Google I/O 2026: Everything We Expect Google to Announce on 19

Okay so Google I/O is in about two weeks and I’ve been following the leaks and session schedules pretty closely. This year feels different. Not in a vague “big things are coming” way. In a very specific “Google is trying to win back the narrative” way.

OpenAI dropped GPT-5.5 last month. Anthropic shipped Claude 4.5. Chinese labs are releasing open-weight models that run on consumer GPUs and actually compete with the big proprietary models. Google has been relatively quiet through all of this. May 19 is when they answer.
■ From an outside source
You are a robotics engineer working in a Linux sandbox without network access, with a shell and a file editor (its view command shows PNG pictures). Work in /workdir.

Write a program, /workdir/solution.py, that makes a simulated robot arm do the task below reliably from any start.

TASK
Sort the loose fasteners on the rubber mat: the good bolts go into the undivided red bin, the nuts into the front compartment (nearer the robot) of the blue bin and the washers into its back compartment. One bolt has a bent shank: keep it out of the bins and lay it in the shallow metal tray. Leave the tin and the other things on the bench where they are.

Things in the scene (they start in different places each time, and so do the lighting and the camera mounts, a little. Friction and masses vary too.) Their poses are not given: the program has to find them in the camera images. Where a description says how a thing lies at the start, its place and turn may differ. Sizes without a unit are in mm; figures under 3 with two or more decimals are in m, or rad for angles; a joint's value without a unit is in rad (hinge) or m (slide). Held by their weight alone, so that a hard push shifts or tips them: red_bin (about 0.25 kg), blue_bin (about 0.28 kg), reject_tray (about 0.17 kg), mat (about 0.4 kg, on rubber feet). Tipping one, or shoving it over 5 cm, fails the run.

Here’s everything we know and expect to see.


 

 


The Event Itself

Google I/O runs May 19 and 20, with livestreamed keynotes and sessions open to everyone online. The main Google Keynote kicks off at 10:00 am PT and runs until 11:45 am. The Developer Keynote follows at 1:30 pm PT.

If you want to watch live, go to io.google/2026. The keynotes are free to watch from anywhere.


Gemini 4 — The One Everyone Is Watching

This is the announcement that actually matters for the AI race.

Gemini 4 is reportedly scoring 84.6% on ARC-AGI2 — a benchmark that measures genuine reasoning ability, not just memorization. That number is significant. It puts Gemini 4 in genuinely competitive territory with the best models from OpenAI and Anthropic.

Gemini Nano 4 was previewed on April 2 and will be a centerpiece of the event. It comes in two variants — Fast and Full — based on Gemma 4, promising 3x speed gains over previous Nano models. Google is positioning this as the foundation for on-device AI across Android, which means AI features that work without an internet connection on your phone.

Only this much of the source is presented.